Wanderlust – Eine Geschichte des Gehens

Cover des Buches Wanderlust von Rebecca Solnit

„Wanderlust – Eine Geschichte des Gehens“
Rezension

Werbung, da Rezensionsexemplar

Ein einsamer Wanderer, gleich wie kurz seine Route, ist unstet, zwischen den Orten, von Drang und Mangel zur Tat getrieben, mit der Losgelöstheit des Reisenden statt der Bindung der Arbeiterin, des Einwohners, des Gemeinschaftmitglieds.

Wanderlust, Seite 36

Darum geht’s in Wanderlust

Corona sei Dank, gehört das Spaziergehen vermutlich aktuell zu einer der am meisten ausgeführten Beschäftigungen der Deutschen. Viele von uns erfreuen sich am sonntäglichen Spaziergang, gehen nochmal schnell nach Feierabend raus oder bewegen sich ganz bewusst an der frischen Luft, um überhaupt aus dem Haus zu kommen. Aber was steckt eigentlich dahinter? In welcher Tradition des Gehens, Wanderns und Fortbewegen befinden wir uns?
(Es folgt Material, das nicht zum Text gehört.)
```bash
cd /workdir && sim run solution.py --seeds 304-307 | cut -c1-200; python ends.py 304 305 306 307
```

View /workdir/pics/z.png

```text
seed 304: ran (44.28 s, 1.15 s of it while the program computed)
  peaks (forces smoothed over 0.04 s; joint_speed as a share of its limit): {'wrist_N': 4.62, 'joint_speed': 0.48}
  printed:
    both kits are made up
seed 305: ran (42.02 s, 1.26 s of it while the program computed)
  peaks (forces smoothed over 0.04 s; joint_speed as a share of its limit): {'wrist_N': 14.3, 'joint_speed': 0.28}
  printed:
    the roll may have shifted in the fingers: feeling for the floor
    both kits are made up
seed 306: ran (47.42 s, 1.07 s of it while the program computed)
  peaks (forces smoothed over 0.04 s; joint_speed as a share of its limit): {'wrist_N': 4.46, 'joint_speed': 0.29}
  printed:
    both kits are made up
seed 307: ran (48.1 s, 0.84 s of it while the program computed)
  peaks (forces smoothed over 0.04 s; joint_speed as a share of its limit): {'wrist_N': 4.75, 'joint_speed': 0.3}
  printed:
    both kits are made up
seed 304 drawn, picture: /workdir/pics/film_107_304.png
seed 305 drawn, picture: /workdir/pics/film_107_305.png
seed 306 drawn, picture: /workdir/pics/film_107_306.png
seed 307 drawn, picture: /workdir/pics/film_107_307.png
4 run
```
Dieser Frage geht Rebecca Solnit mit ihrem Buch „Wanderlust – Eine Geschichte des Gehens“ nach. Gehen scheint etwas ganz Selbstverständliches zu sein, aber so alltäglich und banal ist es im Grunde nicht. Es beginnt damit, dass es etwas ganz Besonderes war, dass unsere Vorfahren vor langer, langer Zeit den aufrechten Gang wählt, setzt sich fort in der Trennung zwischen arbeitendem Volk und Adlige, wo die eine Gruppe keine Zeit zum Gehen hatte und die andere um so mehr für Müßiggang. Stückweise bedeutet das Spazierengehen aber auch Emanzipation und die Öffnung hin zur Natur.

Rebecca Solnit erzählt auch von Bergsteiger:innen, den regional unterschiedlichen Entwicklungen in Nordamerika und Europa und kehrt schlussendlich mit ihren Essays von der Natur zurück in die Stadt. Somit schließt sich auch der Kreis zu unseren, durch die Pandemie beförderten Spaziergängen.

Ganz besonders fasziniert haben mich dabei die Ausführungen zu dem Spazierengehen nach Mitternacht und Frauen, Sex und dem öffentlichen Raum. Aber auch der Zusammenhang zwischen Gärten und der schrittweisen Loslösung von ebendiesen.

So nimmt uns die Kulturhistorikerin Rebecca Solnit in „Wanderlust – Eine Geschichte des Gehens“ mit, auf eine kulturgeschichtliche Expedition, die sich in diesem Fall sogar von der heimischen Couch aus unternehmen lässt. Gemeinsam mit ihr treffen wir berühmte und weniger Bekannte Geher:innen, denen alle Gemein ist, sich in irgendeiner Art und Weise mit der nur auf den ersten Blick banal erscheinenden Tätigkeit des Gehens, auseinandergesetzt haben.

Ich fand die Lektüre von „Wanderlust“ außerordentlich interessant, denn ich wurde zum Nachdenken über eine Tätigkeit angeregt, die bei mir sonst eher Mittel zum Zweck ist. Das Buch ist dabei keines, was man einfach an einem Stück lesen kann. Die Gedanken und Ausführungen von Rebecca Solnit sind klug und brauchen Raum, um sich vollends entfalten zu können. So empfehle ich das Konsumieren des Buches, ähnlich wie die Fortbewegung, Schritt für Schritt.

WANDERLUST

Wanderlust – Eine Geschichte des Gehens
Rebecca Solnit

Übersetzt durch Daniel Fastner
384 Seiten | Gebundene Ausgabe
ISBN: 978-3-95757-563-0
30 (D) über Matthes & Seitz Berlin


Disclaimer: Dieses Buch wurde mir freundlicherweise vom Verlag zum Rezensieren zur Verfügung gestellt. Dafür erstmal ein herzliches Dankeschön. Wie immer gilt aber, das Geschriebene spiegelt meine eigene Meinung wieder. Sollte mir etwas nicht gefallen, sage ich das auch. Ansonsten suche ich mir selber aus, welches Buch ich rezensieren möchte. Das heißt du wirst auf Lieschenradieschen nur authentische Leseberichte finden, die meinen eigenen Interessen entsprechen.